Landauer formula for interacting systems: a consistent non-perturbative approximation

TL;DR

This paper develops a non-perturbative approximation for the Landauer formula in interacting quantum systems, enabling more accurate transport calculations beyond traditional perturbation methods.

Contribution

It introduces a consistent, non-perturbative approximation for electric and thermal currents that extends the GW approximation while ensuring current conservation.

Findings

Captures important non-perturbative features

Provides a framework for systems where exact solutions are unavailable

Ensures current conservation with proper self-energy and vertex corrections

Abstract

Transport measurements are one of the most widely used methods of characterizing small systems in chemistry and physics.

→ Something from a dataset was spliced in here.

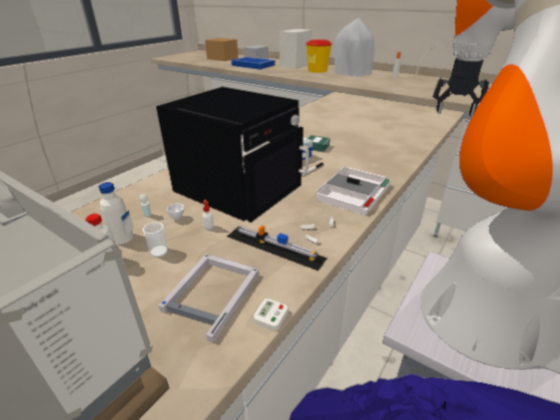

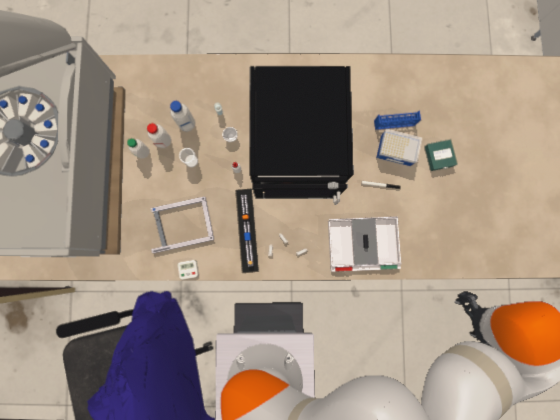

When interactions are negligible, the current through quantum dots, nanowires, molecular junctions, and other submicron structures can be obtained using the Landauer formula. Meir and Wingreen derived an exact expression for the current that also applies in the presence of interactions. This powerful theoretical tool requires knowledge of the exact Green's function. So far, an approximation extending beyond direct finite-order perturbation theory is missing. Here, we provide general expressions for both the electric and thermal currents where we expand the self-energy to the lowest order (frequently dubbed the GW approximation) but keep contributions to all orders in this quantity. Moreover, we show that the electric current is conserved only when the self-energy and vertex corrections are correctly included. We demonstrate that our formulae capture important non-perturbative features and hence, provide a powerful tool in cases where the exact solution cannot be found.